In conjunction with our new exhibition Barbara Kasten: Stages, art historian and critic Alex Kitnick will explore the critical stakes of Barbara Kasten’s photographic series from the 1980s that artfully staged important works of American architecture, including Arata Isozaki’s Museum of Contemporary Art, Los Angeles and Richard Meier’s High Museum of Art in Atlanta. Created at the height of postmodern theory, Kasten's Architectural Sites submits iconic buildings to distorting angles and colored lights, thus transforming already vertiginous structures into truly illusory spaces. Kitnick argues that these photographs offer a unique form of criticism that seek to heighten—rather than deconstruct—the effects of an emerging Postmodernism, and that these effects that are increasingly familiar today.

 


Alex Kitnick teaches at Bard College, where he was recently appointed the Brant Family Fellow in Contemporary Arts.
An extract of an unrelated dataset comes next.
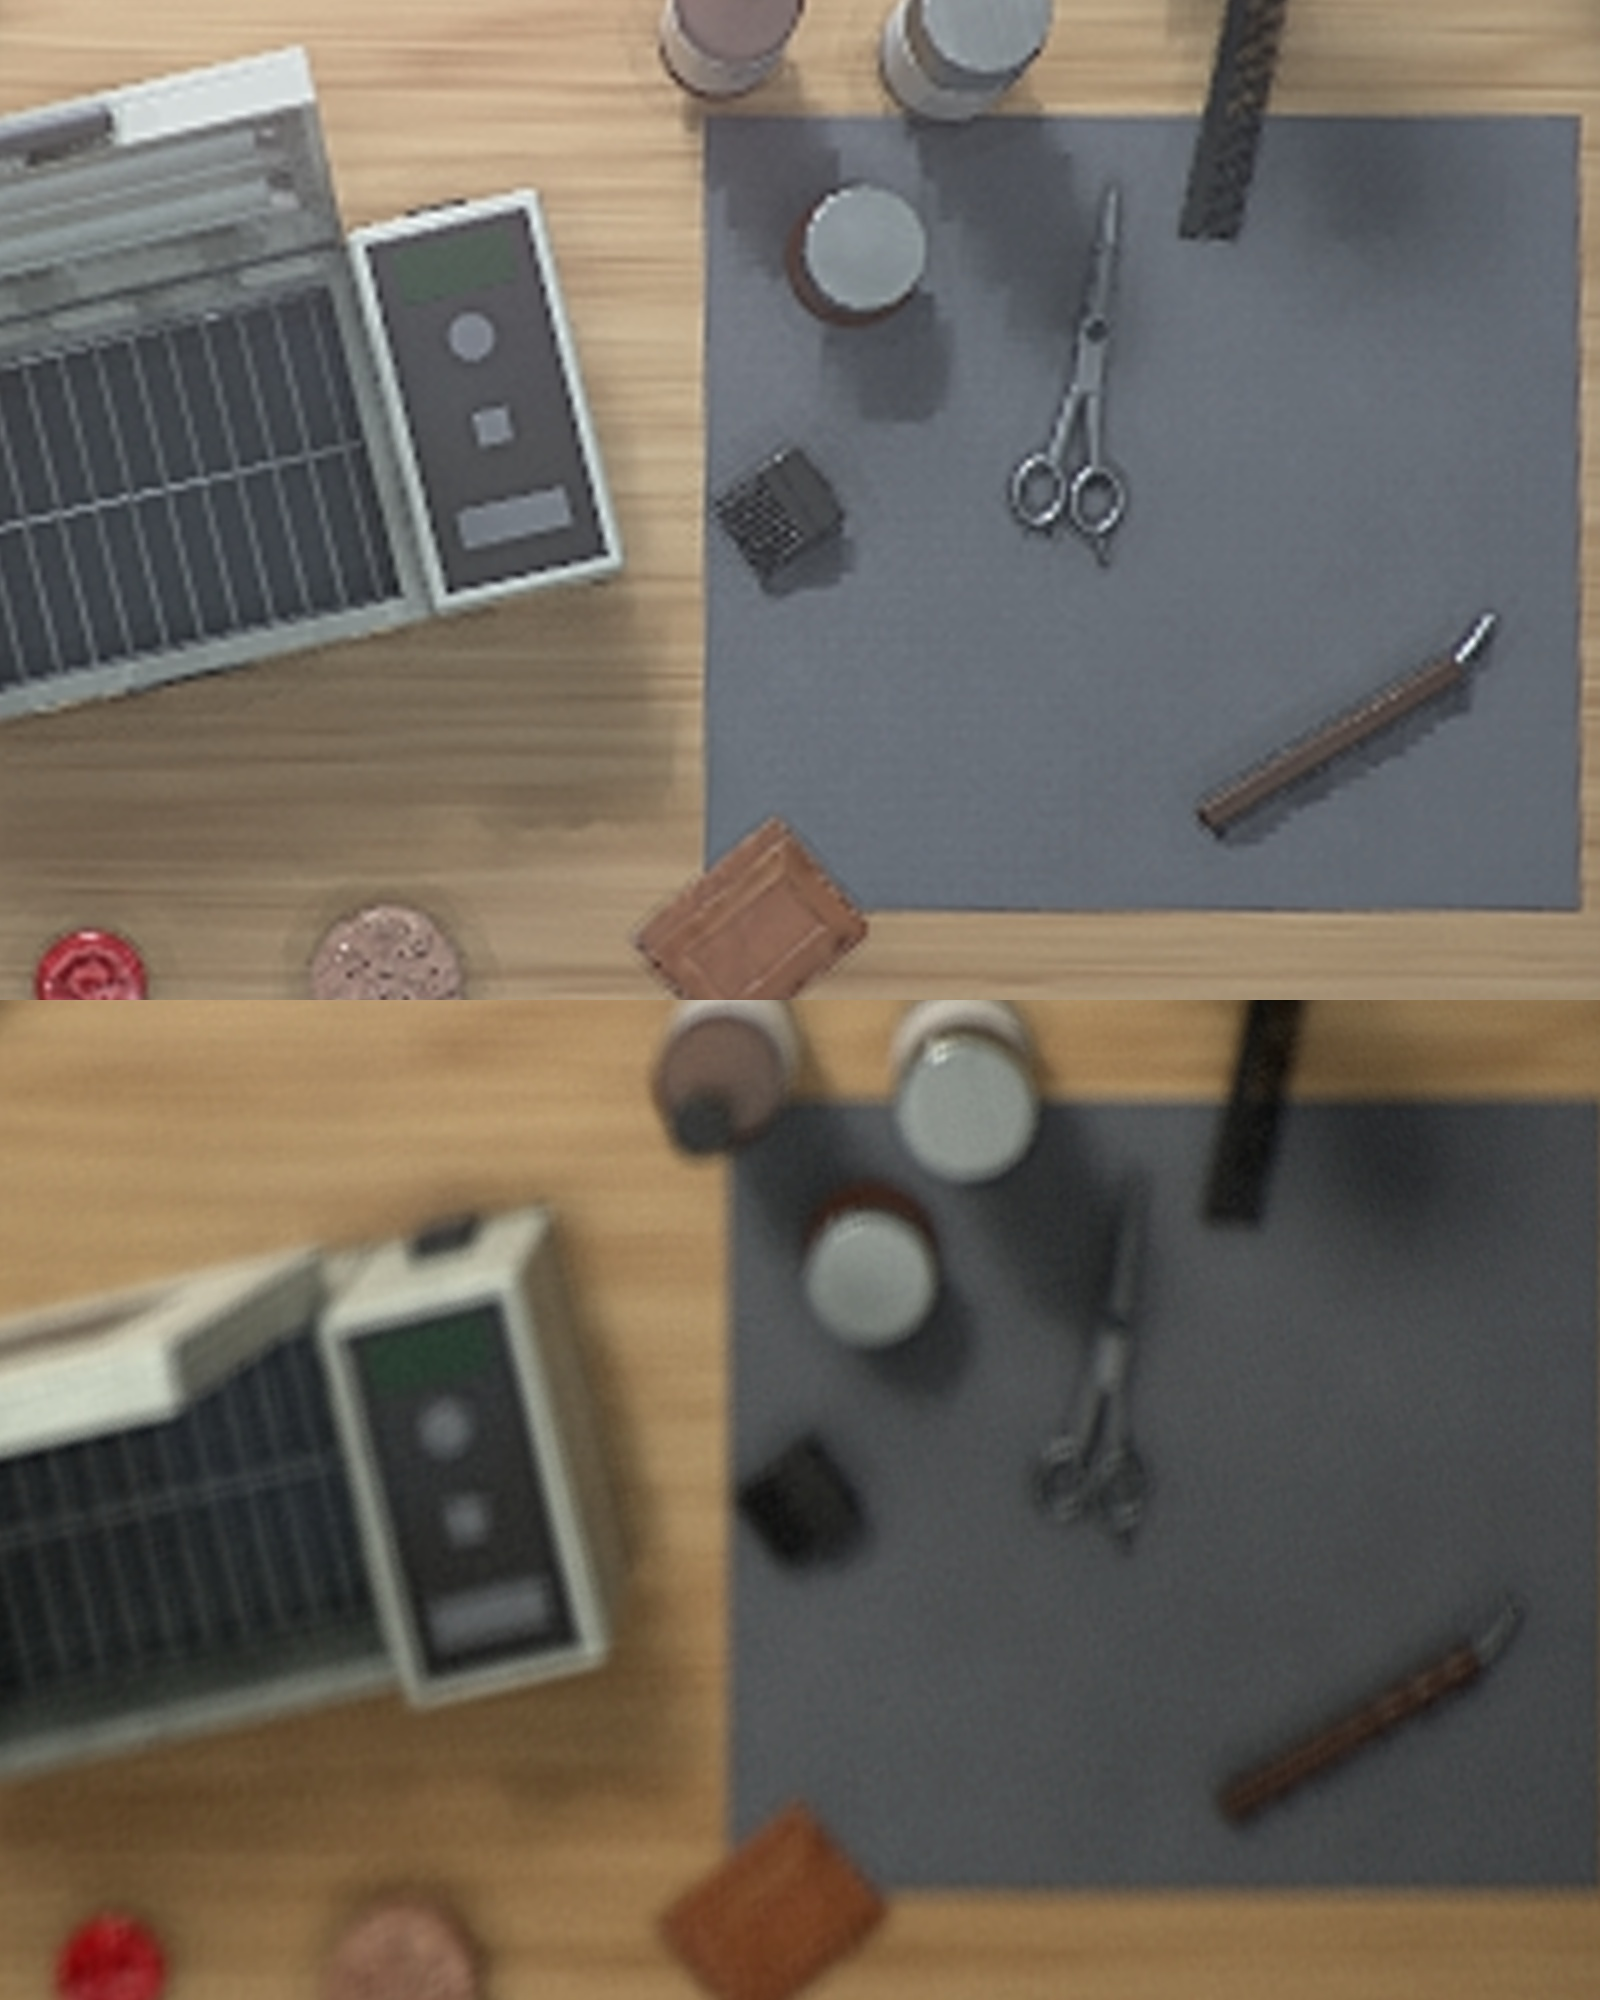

In 2010 he received his PhD from the Department of Art & Archaeology at Princeton University. From 2011 to 2012 he held a postdoctoral fellowship at the Getty Research Institute in Los Angeles. Kitnick's work frequently focuses on the intersection of art and architecture. He has edited numerous volumes including a collection of John McHale’s writings, The Expendable Reader: Articles on Art, Architecture, Design, and Media, 1951-1979, which was supported by a grant from the Graham Foundation, and October 136 on New Brutalism. He is a frequent contributor to ArtforumOctober, and Texte zur Kunst, among other publications.


Related Grant: 2011 Individual Grant to Alex Kitnick for the publication “The Expendable Reader: John McHale on Art, Architecture, Design, and Media, 1951-1979" (Sourcebook Series, GSAPP Books, 2011).

Image: Barbara Kasten, "Architectural Site 17, August 29, 1988", 1988. Cibachrome. 60 X 50 inches. Location: High Musem of Art, Atlanta, GA. Architect: Richard Meier. Courtesy of the artist.

For more information on the exhibition, Barbara Kasten: Stages, click here.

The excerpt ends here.